LARP4's involvement in fundamental cellular processes suggests potential roles in disease:

• Cancer research approaches:

  • Compare LARP4 expression in tumor vs. normal tissues using validated antibodies

  • Analyze LARP4 expression in metastatic vs. non-metastatic cell lines

  • Perform migration/invasion assays with LARP4 modulation

  • LARP4 depletion increases migration in PC3 and MDA-MB-231 cancer cell lines

• Mitochondrial disease investigations:

  • Compare LARP4 binding to NEMmRNAs in patient vs. control samples

  • Analyze if LARP4 dysfunction affects mitochondrial protein expression

  • Target verification should focus on respiratory chain complex proteins (RCCPs) and mitochondrial ribosome proteins (MRPs)

• Translation dysregulation studies:

  • Examine LARP4-ribosome interactions through RACK1 in stress conditions

  • Investigate how LARP4 mutations affect mRNA deadenylation in disease models

  • CR2 mutations decrease LARP4's ability to stabilize mRNAs containing AU-rich elements

These research directions leverage validated antibodies to explore LARP4's contributions to pathological processes.

What cutting-edge methods can advance understanding of LARP4 RNA-binding specificity?

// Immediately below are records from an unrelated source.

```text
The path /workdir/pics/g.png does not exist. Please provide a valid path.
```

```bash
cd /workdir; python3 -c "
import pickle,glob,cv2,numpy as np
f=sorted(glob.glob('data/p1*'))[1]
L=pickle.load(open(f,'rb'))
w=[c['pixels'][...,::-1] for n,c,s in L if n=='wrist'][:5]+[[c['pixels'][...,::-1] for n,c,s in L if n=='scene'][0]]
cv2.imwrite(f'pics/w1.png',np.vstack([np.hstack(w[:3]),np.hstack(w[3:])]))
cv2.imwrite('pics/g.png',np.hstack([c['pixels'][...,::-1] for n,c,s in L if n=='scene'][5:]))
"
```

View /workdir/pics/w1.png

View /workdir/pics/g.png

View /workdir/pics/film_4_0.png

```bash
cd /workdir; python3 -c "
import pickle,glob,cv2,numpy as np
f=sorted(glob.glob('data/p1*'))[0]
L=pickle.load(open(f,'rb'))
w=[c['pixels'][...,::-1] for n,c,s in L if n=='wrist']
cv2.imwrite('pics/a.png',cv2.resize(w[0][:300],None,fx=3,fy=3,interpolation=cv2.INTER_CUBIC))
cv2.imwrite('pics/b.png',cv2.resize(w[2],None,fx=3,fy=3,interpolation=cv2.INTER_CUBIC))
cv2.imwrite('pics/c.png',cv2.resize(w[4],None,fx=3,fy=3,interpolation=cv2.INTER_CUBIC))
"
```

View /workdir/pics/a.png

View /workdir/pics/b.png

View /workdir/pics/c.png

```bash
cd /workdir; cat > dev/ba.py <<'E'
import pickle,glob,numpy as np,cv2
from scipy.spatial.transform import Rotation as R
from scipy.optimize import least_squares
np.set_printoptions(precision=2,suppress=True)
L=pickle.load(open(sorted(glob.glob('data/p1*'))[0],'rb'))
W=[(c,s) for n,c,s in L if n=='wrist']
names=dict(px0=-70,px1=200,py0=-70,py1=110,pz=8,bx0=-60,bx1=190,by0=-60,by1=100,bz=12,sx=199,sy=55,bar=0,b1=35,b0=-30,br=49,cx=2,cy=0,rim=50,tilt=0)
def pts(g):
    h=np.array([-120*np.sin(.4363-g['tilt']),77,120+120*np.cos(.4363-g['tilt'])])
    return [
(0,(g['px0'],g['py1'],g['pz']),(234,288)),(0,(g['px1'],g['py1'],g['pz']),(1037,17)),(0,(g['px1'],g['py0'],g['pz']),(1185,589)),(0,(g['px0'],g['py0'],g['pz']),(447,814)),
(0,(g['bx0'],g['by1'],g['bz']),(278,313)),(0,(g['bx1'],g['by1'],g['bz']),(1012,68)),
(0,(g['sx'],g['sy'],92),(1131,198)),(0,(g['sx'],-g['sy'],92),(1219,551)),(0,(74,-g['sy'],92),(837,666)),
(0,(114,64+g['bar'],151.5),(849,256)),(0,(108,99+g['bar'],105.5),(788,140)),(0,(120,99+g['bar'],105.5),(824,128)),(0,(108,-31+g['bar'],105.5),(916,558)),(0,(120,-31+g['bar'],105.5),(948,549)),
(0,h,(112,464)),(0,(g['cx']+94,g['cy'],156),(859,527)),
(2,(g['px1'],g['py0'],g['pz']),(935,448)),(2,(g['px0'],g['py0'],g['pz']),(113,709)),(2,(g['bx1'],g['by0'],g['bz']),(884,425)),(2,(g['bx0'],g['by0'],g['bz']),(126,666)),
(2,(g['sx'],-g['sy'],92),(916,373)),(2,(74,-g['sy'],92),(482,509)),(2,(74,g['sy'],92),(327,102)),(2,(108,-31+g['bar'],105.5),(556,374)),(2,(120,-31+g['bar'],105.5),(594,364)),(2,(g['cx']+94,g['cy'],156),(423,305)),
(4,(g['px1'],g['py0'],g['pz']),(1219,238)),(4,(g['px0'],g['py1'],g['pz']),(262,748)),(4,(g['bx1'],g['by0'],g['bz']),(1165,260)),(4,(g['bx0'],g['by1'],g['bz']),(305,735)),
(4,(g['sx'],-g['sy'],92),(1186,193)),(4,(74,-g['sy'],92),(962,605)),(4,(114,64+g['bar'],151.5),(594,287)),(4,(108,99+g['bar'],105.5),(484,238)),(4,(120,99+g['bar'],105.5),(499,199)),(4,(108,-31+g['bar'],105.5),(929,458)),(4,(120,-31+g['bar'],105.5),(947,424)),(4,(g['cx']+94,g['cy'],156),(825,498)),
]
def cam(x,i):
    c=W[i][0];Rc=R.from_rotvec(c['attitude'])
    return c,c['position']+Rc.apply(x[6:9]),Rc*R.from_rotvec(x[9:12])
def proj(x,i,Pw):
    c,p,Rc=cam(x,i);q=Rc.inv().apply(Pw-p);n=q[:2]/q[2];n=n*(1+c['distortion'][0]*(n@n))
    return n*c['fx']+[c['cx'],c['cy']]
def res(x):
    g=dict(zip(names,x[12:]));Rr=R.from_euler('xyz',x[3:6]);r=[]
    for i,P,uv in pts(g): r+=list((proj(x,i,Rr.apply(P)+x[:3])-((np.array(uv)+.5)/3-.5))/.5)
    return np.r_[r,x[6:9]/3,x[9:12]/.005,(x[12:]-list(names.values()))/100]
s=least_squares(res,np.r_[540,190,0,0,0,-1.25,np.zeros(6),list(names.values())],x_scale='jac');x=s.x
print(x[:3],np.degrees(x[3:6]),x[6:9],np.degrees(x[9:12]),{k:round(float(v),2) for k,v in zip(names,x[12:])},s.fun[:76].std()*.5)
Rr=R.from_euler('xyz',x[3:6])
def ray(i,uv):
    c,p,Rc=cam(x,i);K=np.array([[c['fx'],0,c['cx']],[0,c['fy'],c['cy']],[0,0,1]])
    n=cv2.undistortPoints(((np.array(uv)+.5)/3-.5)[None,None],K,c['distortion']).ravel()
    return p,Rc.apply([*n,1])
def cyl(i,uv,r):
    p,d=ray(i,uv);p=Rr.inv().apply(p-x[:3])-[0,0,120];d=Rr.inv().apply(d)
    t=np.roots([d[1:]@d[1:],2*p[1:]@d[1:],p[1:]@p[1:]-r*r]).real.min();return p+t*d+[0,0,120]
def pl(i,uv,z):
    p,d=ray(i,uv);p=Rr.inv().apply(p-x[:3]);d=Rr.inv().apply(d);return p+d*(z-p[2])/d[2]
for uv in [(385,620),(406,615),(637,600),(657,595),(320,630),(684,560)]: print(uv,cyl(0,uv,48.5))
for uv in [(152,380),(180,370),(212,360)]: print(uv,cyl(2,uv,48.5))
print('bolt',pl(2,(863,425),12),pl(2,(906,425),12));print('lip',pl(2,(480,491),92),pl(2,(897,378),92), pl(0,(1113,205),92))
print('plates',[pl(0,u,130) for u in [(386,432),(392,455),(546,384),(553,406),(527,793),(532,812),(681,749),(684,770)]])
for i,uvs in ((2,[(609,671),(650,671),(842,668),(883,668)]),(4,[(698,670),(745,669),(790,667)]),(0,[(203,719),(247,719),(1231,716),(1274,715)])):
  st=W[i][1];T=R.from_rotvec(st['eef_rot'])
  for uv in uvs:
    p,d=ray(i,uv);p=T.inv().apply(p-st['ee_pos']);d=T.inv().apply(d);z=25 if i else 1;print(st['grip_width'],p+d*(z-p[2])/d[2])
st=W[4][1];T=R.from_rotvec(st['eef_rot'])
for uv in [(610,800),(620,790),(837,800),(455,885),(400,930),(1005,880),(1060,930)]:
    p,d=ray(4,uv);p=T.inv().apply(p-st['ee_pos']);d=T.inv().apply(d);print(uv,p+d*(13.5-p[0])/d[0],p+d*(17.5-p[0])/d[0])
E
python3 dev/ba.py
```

To elucidate the RNA-binding specificity of LARP4:

• High-throughput binding assays:

  • RNA-compete to identify preferred binding motifs

  • CLIP-seq variations to map in vivo binding sites

  • LARP4 eCLIP data shows coating of many target mRNAs from CDS to 3′ UTR with highest peak density centered around the stop codon

• Structural biology approaches:

  • Cryo-EM of LARP4-ribosome complexes to visualize RACK1 interaction

  • NMR studies of the La module and N-terminal RNA-binding domains

  • X-ray crystallography of LARP4 bound to RNA substrates

• Proximity-dependent methods:

  • APEX-seq for spatial transcriptomics of LARP4-associated RNAs

  • The APEX-seq atlas shows higher mitochondrial enrichment for LARP4 targets compared to non-targets

  • BioID for identifying proximal proteins in different subcellular locations

• Machine learning applications:

  • Train models to predict LARP4 binding sites based on eCLIP data

  • Develop algorithms to predict functional consequences of LARP4 binding

These methodologies will help resolve how LARP4 achieves RNA-target specificity through its RNA-binding domains and protein interaction domains.